The IBM (Watson) team was afraid the JEOPARDY staff would write clues with puns and double meanings that could trick Watson. That, in of itself reveals one big difference between humans and computers. Humans can appreciate puns, jokes riddles and sarcasm because we understand words in context. The best that current computers can so is check whether the pun, joke, riddle or sarcastic comment has been stored it its data base. ( The AI Delusion (Oxford, 2018), p. 8)

So, as he recounts, the Jeopardy staff agreed to select clues randomly from a stockpile that had been written but never used. That was a fair solution. But in making the request, IBM was tacitly admitting that Watson could be easily fooled by an ordinary level of complexity.

Fred Flintstone once glued his fingers to a bowling ball. Barney Rubble got a big hammer. Fred said, “When I nod my head, hit it.” With the expected result. For you and me, the scene is intended as a joke. But interpreting vague pronouns in context—in this case “it”—is difficult for current AI. That will probably improve with more programming. But bigger problems loom for Watson. It is failing as a “real business” proposition (IBM’s choice of term), not at winning trivia championships.

Venture capitalist Chamath Palihapitiya, CEO of investment firm Social Capital pulls no punches,

IBM isn’t at the forefront of artificial intelligence, Social Capital CEO and founder Chamath Palihapitiya told CNBC on Monday, and he certainly isn’t a fan of IBM’s Watson.

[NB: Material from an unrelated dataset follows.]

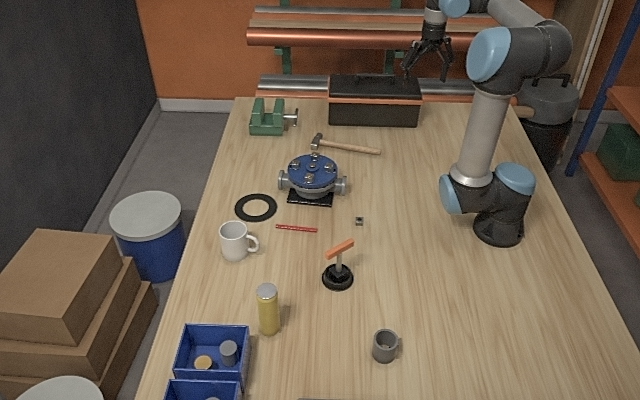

“Watson is a joke, just to be completely honest,” he said in an interview with “Closing Bell” on the sidelines of the Sohn Investment Conference in New York…

I think what IBM is excellent at in using their sales and marketing infrastructure to convince people who have asymmetrically less knowledge to pay for something. Natalia Wojcik, “IBM’s Watson ‘is a joke,’ says Social Capital CEO Palihapitiya” at CNBC

Originally, IBM pitched its Watson supercomputer as a revolution in marshaling the flood of new medical information so as to enable better cancer care. Hundreds of medical papers are published each day. No one can read them all. So when a patient has cancer, a physician could, in theory, tell Watson the details so that Watson could dig through the masses papers and identify the relevant ones.

It did not turn out to be that simple, according to STAT News:

…three years after IBM began selling Watson to recommend the best cancer treatments to doctors around the world, a STAT investigation has found that the supercomputer isn’t living up to the lofty expectations IBM created for it. It is still struggling with the basic step of learning about different forms of cancer. Only a few dozen hospitals have adopted the system, which is a long way from IBM’s goal of establishing dominance in a multibillion-dollar market. And at foreign hospitals, physicians complained its advice is biased toward American patients and methods of care.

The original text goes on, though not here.